But string is not the only one; looking just in the System namespace the classes Uri and Version compares the content instead of checking if the variables reference the same object. It’s possible to test by comparing the output of == to that of Object.ReferenceEquals(Object, Object). The latter checks if the two references are to the same object or to different objects.

// Strings are highly optimized to share storage space. Using a StringBuilder is
// a way to get two different string instances with the same value.
var s1 = "Blue";
var sb = new StringBuilder("Bl");
sb.Append("ue");
var s2 = sb.ToString();
 
Console.WriteLine(s1 == s2); // True
Console.WriteLine(object.ReferenceEquals(s1, s2)); // False
 
var u1 = new Uri("http://localhost");
var u2 = new Uri("http://localhost");
Console.WriteLine(u1 == u2);  // True
Console.WriteLine(object.ReferenceEquals(u1, u2)); // False
 
var v1 = new Version(1, 2, 3);
var v2 = new Version(1, 2, 3);
Console.WriteLine(v1 == v2); // True
Console.WriteLine(object.ReferenceEquals(v1, v2)); // False

Overloaded Operator ==

For string, Uri and Version the default implementation of == is obviously not used, but instead a more specific overload is provided by the framework. In fact, all of them override the == operator by implementing the public static bool operator ==.

Note that the operator method is static. It isn’t an instance member. It isn’t virtual. The decision to use it or not will be done entirely at compile time. If the references are cast to another type, such as object the custom operator won’t be used. It’s enough to cast one of the operands to object to get the default reference comparison.
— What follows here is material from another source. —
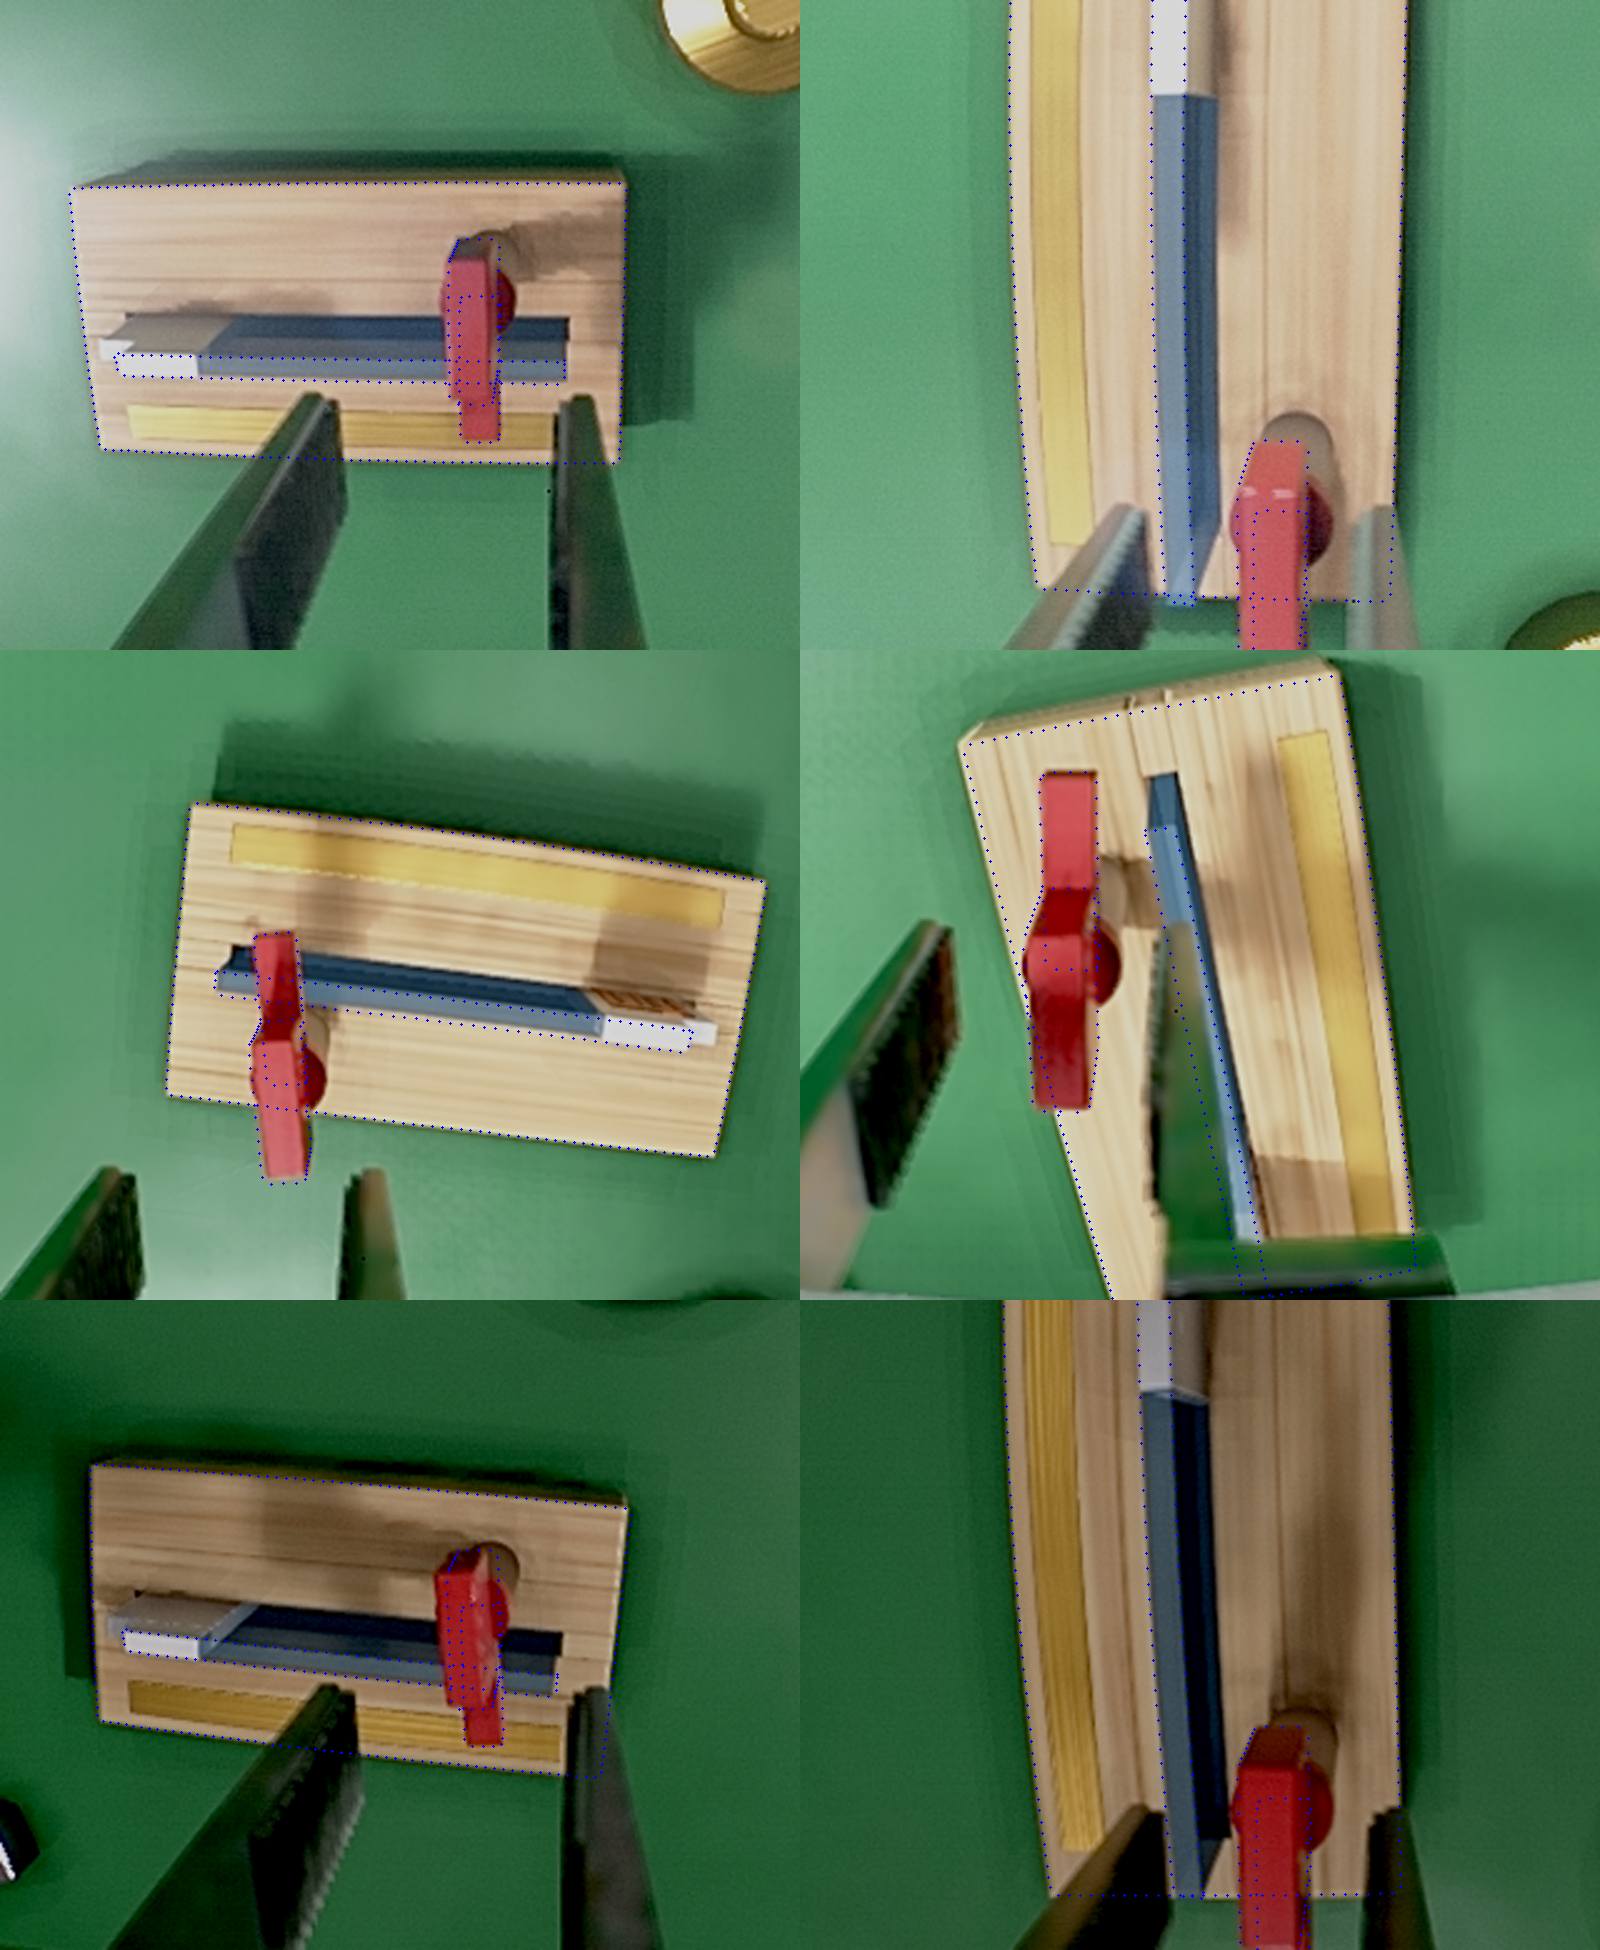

Using the strings from the previous example, we’ll treat one of them as an object

object o1 = s1;
Console.WriteLine(o1 == s2); // False
Console.WriteLine(s2 == o1); // False

Compiling the code will give a warning: Possible unintended reference comparison; to get a value comparison, cast the left hand side to type ‘string’.

The verdict for == is that it behaves consistent until inheritance is involved. Since it is resolved at compile time it simply can’t deal with inheritance. So == will be a reasonable default for the 90%+ of cases in a program where no inheritance is involved and the compile time type of the references is the same as the run time type. For the other few percent of comparisons, something more powerful is needed.

.Equals(Object)

When the dynamic type of the objects need to be taken into consideration, the .Equals(Object) method can be used. It is virtual and allows each class to define it’s own behaviour. Adjusting the code above to use Equals shows the difference.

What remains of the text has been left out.